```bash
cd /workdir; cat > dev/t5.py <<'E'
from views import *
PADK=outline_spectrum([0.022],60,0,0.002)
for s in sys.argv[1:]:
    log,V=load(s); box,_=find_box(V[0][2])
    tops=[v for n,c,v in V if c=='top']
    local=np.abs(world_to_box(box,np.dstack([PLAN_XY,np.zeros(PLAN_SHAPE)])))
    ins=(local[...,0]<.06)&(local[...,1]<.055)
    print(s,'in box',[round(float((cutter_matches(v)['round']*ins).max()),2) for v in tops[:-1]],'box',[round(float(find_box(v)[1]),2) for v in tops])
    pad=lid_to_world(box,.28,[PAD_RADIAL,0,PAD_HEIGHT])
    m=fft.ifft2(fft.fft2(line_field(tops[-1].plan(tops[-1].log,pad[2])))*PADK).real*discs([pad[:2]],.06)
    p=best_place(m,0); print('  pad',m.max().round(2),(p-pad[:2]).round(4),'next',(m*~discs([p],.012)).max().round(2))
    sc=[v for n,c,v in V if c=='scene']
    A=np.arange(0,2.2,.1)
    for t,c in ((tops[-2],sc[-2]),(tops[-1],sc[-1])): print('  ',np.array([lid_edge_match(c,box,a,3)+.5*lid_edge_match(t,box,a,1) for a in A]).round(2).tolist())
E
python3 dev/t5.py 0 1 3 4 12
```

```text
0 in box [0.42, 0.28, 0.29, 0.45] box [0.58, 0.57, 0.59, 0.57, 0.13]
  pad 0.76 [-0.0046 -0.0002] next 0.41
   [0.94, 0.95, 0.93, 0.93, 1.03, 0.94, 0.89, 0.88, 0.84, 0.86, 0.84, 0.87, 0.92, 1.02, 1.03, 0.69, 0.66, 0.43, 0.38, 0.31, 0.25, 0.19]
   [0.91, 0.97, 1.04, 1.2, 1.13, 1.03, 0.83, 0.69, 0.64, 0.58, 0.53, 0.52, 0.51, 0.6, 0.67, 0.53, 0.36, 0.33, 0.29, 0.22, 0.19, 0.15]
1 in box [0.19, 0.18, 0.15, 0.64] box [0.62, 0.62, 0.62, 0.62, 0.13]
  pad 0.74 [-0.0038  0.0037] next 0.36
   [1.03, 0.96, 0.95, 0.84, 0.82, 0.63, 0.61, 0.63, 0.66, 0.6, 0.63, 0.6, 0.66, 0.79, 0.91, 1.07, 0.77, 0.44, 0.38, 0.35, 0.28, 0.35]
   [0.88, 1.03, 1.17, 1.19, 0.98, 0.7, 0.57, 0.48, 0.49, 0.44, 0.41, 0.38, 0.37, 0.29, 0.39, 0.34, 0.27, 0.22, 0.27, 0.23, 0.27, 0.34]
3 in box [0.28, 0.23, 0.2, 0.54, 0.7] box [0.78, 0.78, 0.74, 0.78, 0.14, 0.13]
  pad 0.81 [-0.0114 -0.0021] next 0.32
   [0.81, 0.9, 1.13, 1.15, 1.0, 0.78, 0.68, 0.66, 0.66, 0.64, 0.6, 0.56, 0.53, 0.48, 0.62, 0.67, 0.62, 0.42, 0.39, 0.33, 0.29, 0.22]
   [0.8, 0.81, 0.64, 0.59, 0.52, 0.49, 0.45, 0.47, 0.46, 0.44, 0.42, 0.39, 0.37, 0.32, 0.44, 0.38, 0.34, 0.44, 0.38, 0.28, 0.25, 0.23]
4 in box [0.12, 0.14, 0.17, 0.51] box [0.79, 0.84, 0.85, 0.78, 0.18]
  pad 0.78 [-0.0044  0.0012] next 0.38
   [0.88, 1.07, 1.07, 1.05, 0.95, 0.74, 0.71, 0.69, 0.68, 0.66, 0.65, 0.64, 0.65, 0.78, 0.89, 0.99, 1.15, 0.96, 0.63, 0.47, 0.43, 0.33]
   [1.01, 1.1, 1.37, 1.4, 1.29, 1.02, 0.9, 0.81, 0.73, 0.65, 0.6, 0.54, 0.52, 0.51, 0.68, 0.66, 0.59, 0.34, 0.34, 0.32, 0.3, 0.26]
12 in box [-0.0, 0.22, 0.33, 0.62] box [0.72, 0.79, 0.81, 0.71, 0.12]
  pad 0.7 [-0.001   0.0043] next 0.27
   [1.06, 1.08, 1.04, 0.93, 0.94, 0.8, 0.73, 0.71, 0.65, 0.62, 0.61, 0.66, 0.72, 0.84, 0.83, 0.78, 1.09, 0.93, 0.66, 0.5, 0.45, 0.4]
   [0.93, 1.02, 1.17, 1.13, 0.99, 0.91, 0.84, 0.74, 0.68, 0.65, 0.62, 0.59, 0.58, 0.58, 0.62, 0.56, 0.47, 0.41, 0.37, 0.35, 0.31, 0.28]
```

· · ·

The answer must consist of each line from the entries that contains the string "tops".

    tops=[v for n,c,v in V if c=='top']
    print(s,'in box',[round(float((cutter_matches(v)['round']*ins).max()),2) for v in tops[:-1]],'box',[round(float(find_box(v)[1]),2) for v in tops])
    m=fft.ifft2(fft.fft2(line_field(tops[-1].plan(tops[-1].log,pad[2])))*PADK).real*discs([pad[:2]],.06)
    for t,c in ((tops[-2],sc[-2]),(tops[-1],sc[-1])): print('  ',np.array([lid_edge_match(c,box,a,3)+.5*lid_edge_match(t,box,a,1) for a in A]).round(2).tolist())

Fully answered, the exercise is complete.